2) Que resposta deve a formação académica dar aos efeitos da associação do mercado e das novas tecnologias ao jornalismo?
A formação académica não existe para dar resposta aos efeitos do mercado. Para isso existe a esfera da luta política dos cidadãos. A formação académica está a montante dessa esfera: tem por função formar cidadãos esclarecidos capazes de escolherem as suas lutas e de as levarem para a frente com determinação e solidariedade.
3) Defende uma formação sobretudo técnica (estudo e prática da técnica profissional) ou alicerçada numa componente mais reflexiva (estudo do jornalismo integrado no universo mais vasto da comunicação)? Porquê?

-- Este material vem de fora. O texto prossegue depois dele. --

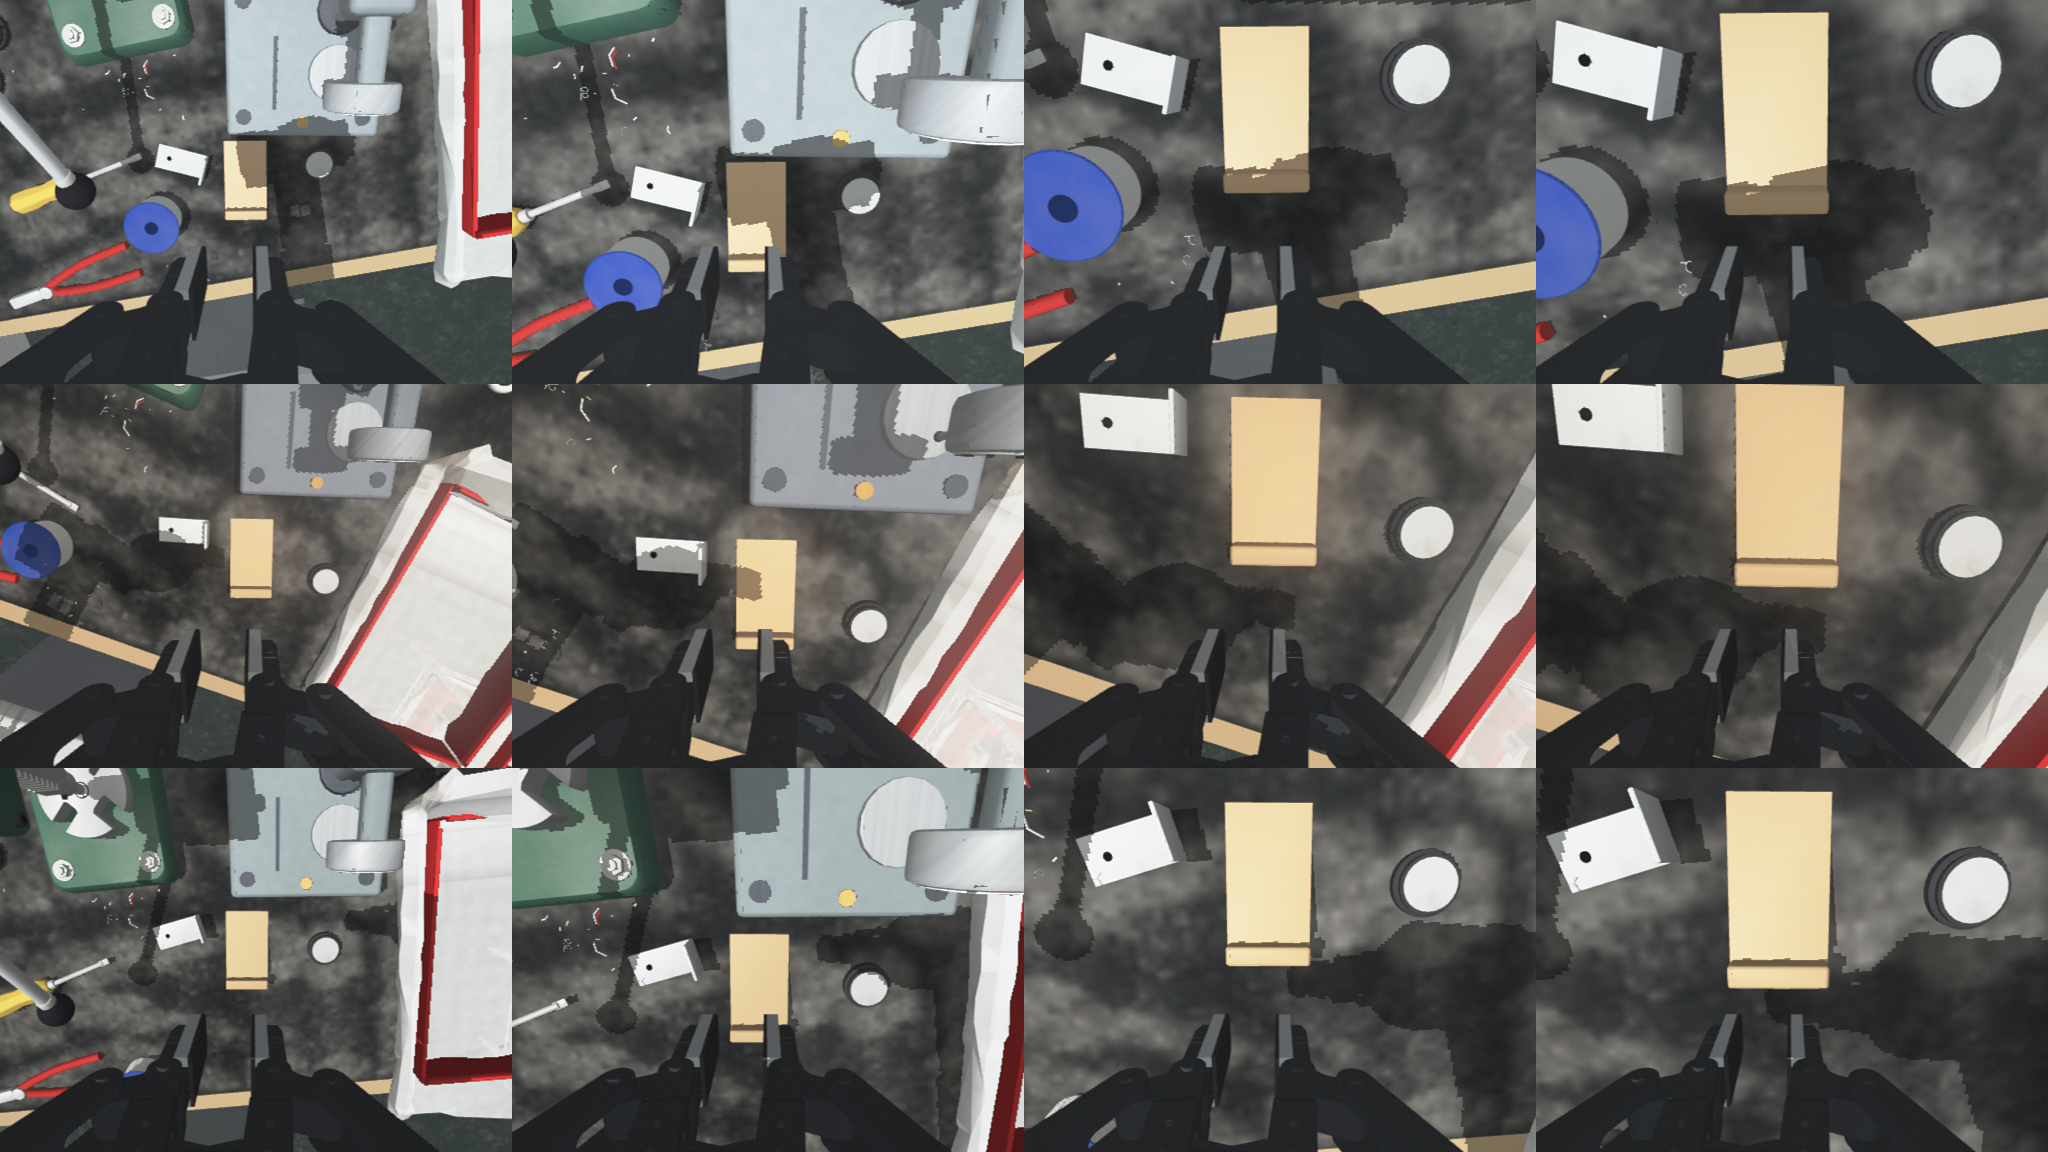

Depende dos objetivos que as pessoas têm para as suas vidas. Há certamente pessoas que procuram uma formação técnica e, nesse caso, podem encontrar a resposta aos seus objetivos junto das empresas que melhor podem assegurar essa formação. Mas há pessoas que procuram uma formação que os habilite a pensar e a refletir e nesse caso creio que nas sociedades ocidentais é sobretudo à Universidade que compete responder a esse objetivo. O que a Universidade nunca poderá satisfazer são os objetivos meramente técnicos, porque não é esse a sua missão nem é essa a sua competência.
4) Que ligação deve existir entre a academia (cursos de jornalismo) e a profissão, durante o período letivo e na fase de estágio?
Deve haver uma ligação de mero enquadramento e colaboração. Seria desastroso que a Universidade dependesse dessa ligação e que passasse a definir o perfil da sua formação em função da demanda profissional, tal como seria desastroso que os objetivos empresariais das empresas jornalísticas dependessem dos objetivos universitários. No mundo moderno, qualquer confusão entre a esfera empresarial e o domínio académico é intolerável, porque não respeita a autonomia de cada uma das esferas. Isto não quer dizer que não haja uma colaboração clara e proveitosa, mas ela será tanto mais proveitosa quanto mais respeitadora da autonomia das duas esferas.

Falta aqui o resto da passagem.